The authors also acknowledge that there are seasonal variations in acute diabetic foot presentations to hospitals. The seasons varied between the pre-pilot and pilot data collection periods in this study, although there were ten months in common and therefore, it is unlikely that this issue had a significant impact on the results. The period of data collection varies between the pre-pilot and pilot periods by one month. While every effort was made by the authors to collect one calendar year of data for each group this was not possible due to administrative requirements of the hospital. The data collection period for the pilot period was influenced by funding and reporting requirements of the hospital.
The difference in sample size between the pre-pilot and the pilot periods is noted by the authors and two explanations are made for this variation. The unreliable nature of retrospective data audit is a likely reason for lower numbers in the pre-pilot group despite the best efforts of the authors to identify as many eligible records as possible. An additional explanation is the occurrence of the ‘honeymoon phenomenon’ that often occurs with the establishment of new services whereby referrals initially increase with increased awareness among hospital staff of the benefit the service can bring. It is also reasonable to assume that patients were identified and coded more accurately on commencement of the podiatric high-risk foot coordinator in the emergency department of the hospital.

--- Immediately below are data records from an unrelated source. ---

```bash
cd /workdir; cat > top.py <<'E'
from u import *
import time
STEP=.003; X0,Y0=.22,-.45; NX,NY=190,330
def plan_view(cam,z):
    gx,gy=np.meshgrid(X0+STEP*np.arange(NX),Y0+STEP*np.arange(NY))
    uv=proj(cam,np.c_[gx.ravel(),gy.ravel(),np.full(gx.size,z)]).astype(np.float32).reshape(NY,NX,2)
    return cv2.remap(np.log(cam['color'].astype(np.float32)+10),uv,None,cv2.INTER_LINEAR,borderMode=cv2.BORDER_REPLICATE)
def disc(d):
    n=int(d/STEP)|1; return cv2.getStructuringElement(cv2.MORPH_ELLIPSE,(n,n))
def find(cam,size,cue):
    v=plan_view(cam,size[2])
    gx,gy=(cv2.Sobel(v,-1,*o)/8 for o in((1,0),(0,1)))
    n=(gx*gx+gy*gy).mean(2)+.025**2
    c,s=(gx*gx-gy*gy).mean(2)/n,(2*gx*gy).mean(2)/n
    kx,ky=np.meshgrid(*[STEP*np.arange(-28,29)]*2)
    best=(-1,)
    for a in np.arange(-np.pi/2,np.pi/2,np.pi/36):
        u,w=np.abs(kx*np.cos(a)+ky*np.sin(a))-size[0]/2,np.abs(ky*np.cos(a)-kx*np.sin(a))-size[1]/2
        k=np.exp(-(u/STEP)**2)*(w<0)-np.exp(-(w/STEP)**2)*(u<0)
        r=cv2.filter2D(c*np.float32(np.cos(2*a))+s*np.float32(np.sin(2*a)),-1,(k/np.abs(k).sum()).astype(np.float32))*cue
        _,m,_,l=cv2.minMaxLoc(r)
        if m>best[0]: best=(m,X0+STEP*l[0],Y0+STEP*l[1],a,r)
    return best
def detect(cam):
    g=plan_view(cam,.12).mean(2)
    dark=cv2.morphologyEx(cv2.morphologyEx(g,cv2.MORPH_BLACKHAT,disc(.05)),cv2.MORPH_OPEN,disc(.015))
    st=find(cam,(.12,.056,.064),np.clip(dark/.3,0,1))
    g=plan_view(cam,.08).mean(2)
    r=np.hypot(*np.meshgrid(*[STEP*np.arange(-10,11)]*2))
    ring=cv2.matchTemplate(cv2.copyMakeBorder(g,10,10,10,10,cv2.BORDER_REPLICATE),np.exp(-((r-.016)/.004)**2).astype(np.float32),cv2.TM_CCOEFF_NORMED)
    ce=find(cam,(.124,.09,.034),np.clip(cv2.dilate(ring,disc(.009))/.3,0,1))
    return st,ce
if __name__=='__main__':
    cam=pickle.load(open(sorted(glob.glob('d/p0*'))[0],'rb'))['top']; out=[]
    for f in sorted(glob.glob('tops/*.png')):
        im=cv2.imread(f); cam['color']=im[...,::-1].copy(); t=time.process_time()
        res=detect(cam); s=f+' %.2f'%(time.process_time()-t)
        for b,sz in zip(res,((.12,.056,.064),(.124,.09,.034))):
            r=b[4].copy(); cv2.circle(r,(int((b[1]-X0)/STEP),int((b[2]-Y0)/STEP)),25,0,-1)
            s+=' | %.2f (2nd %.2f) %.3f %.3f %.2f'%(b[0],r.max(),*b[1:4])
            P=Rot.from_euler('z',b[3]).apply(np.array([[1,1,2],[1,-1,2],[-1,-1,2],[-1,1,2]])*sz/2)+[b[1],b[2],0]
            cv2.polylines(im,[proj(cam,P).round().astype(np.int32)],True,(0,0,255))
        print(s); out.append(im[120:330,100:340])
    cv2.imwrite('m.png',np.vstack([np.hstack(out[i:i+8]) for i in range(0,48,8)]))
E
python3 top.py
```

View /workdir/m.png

This study has revealed some interesting findings, which we believe would benefit from further investigation. Future parallel-group randomised trials would be of value to evaluate the true impact of high risk foot coordinators on the outcomes we have measured in our study. Any future prospective research on this topic would benefit from an expansion of the outcome measures being evaluated. In addition, we believe that the complex nature of the diabetic foot condition lends itself to further exploration using mixed method research. Qualitative data examining the patient perspective of different models of diabetic foot care would be an invaluable contribution to further research on this topic. Qualitative enquiry would compliment and expand on quantitative methods, which are well acknowledged to be limited in the depth and breadth of knowledge they deliver to the researcher.
The authors declare that they have no competing interests.